However, in hilly areas, stone masonry with mud mortar is more
prevalent; but, in recent times, it is being replaced with cement
mortar. Masonry can carry loads that cause compression (i.e., pressing
together), but can hardly take load that causes tension (i.e., pulling
apart) (Figure 1). Concrete is another material that has been
popularly used in building construction particularly over the last
four decades. Cement concrete is made of crushed stone pieces (called
aggregate), sand, cement and water mixed in appropriate proportions.

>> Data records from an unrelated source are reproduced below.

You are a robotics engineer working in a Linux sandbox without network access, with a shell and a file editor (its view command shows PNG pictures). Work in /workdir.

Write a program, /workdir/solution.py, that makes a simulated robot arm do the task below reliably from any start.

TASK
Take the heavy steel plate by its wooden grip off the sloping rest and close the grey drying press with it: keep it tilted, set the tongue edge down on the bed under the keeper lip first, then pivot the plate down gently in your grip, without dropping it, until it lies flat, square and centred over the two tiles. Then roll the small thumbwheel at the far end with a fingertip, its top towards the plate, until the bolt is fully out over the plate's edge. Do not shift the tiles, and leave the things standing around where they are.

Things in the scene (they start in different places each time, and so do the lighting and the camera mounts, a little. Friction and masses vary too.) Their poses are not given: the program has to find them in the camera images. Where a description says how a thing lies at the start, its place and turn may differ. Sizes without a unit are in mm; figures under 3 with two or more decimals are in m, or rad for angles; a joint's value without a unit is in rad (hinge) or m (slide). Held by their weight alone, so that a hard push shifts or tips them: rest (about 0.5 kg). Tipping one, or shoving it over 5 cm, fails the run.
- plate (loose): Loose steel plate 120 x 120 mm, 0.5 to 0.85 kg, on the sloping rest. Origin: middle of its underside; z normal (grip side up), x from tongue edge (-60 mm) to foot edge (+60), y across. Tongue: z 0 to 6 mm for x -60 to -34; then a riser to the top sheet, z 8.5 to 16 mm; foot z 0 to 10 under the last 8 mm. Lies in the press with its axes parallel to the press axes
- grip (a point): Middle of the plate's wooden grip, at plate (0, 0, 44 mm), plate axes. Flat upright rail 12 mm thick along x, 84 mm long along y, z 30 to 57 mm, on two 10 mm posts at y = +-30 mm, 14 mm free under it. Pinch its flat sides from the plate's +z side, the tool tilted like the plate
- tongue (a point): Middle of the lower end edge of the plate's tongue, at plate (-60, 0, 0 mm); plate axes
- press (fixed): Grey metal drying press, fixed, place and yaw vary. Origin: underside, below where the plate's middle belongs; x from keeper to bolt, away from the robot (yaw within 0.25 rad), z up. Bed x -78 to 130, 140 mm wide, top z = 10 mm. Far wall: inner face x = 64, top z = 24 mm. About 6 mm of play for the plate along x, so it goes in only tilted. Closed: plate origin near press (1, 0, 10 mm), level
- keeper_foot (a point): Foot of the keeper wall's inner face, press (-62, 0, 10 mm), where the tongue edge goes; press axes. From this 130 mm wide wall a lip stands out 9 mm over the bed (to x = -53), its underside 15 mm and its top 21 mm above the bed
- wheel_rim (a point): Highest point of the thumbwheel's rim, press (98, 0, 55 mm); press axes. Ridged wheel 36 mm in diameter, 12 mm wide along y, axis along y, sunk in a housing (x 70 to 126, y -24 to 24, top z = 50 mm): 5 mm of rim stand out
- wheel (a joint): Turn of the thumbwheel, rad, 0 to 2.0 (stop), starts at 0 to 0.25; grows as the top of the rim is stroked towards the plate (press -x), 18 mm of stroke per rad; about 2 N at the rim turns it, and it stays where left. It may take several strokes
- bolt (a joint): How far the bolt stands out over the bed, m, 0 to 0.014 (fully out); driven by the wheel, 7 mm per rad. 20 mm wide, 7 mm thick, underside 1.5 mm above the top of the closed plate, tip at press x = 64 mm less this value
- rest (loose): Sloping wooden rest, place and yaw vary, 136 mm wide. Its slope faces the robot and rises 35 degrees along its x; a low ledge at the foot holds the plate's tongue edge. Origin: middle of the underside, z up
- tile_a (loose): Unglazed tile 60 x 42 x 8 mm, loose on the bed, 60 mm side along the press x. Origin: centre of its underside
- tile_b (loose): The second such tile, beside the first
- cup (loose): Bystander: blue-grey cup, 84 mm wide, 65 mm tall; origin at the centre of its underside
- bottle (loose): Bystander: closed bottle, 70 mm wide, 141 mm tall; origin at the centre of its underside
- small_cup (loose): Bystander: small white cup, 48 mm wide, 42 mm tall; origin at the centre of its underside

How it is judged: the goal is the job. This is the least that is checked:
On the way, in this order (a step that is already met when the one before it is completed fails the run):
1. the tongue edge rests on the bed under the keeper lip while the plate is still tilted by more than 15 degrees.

Concrete is much stronger than masonry under compressive loads, but
again its behaviour in tension is poor. The properties of concrete
critically depend on the amount of water used in making concrete; too
much and too little water, both can cause havoc. In general, both
masonry and concrete are brittle, and fail suddenly. Steel is used in
masonry and concrete buildings as reinforcement bars of diameter
ranging from 6mm to 40mm. Reinforcing steel can carry both tensile and
compressive loads. Moreover, steel is a ductile material. This
important property of ductility enables steel bars to undergo large
elongation before breaking. Concrete is used in buildings along with
steel reinforcement bars. This composite material is called reinforced
cement concrete or simply reinforced concrete (RC). The amount and
location of steel in a member should be such that the failure of the
member is by steel reaching its strength in tension before concrete
reaches its strength in compression. This type of failure is ductile
failure, and hence is preferred over a failure where concrete fails
first in compression. Therefore, contrary to common thinking,
providing too much steel in RC buildings can be harmful even!!
Capacity
Design Let us take two bars of same length and cross-sectional
area — one made of a ductile material and another of a brittle
material. Now, pull these two bars until they break!! You will notice
that the ductile bar elongates by a large amount before it breaks,
while the brittle bar breaks suddenly on reaching its maximum strength
at a relatively small elongation (Figure 2). Amongst the materials
used in building construction, steel is ductile, while masonry and
concrete are brittle. Now, let us make a chain with links made of
brittle and ductile materials (Figure 3). Each of these links will
fail just like the bars shown in Figure 2. Now, hold the last link at
either end of the chain and apply a force F. Since the same force F is
being transferred through all the links, the force in each link is the
same, i.e., F. As more and more force is applied, eventually the chain
will break when the weakest link in it breaks. If the ductile link is
the weak one (i.e., its capacity to take load is less), then the chain
will show large final elongation. Instead, if the brittle link is the
weak one, then the chain will fail suddenly and show small final
elongation. Therefore, if we want to have such a ductile chain, we
have to make the ductile link to be the weakest link. Buildings
should be designed like the ductile chain. For example, consider the
common urban residential apartment construction — the multi-storey
building made of reinforced concrete. It consists of horizontal and
vertical members, namely beams and columns. The seismic inertia forces
generated at its floor levels are transferred through the various
beams and columns to the ground. The correct building components need
to be made ductile. The failure of a column can affect the stability
of the whole building, but the failure of a beam causes localised
effect. Therefore, it is better to make beams to be the ductile weak
links than columns. This method of designing RC buildings is called
the strong-column weak-beam design method (Figure 4). By using the
routine design codes (meant for design against non-earthquake
effects), designers may not be able to achieve a ductile structure.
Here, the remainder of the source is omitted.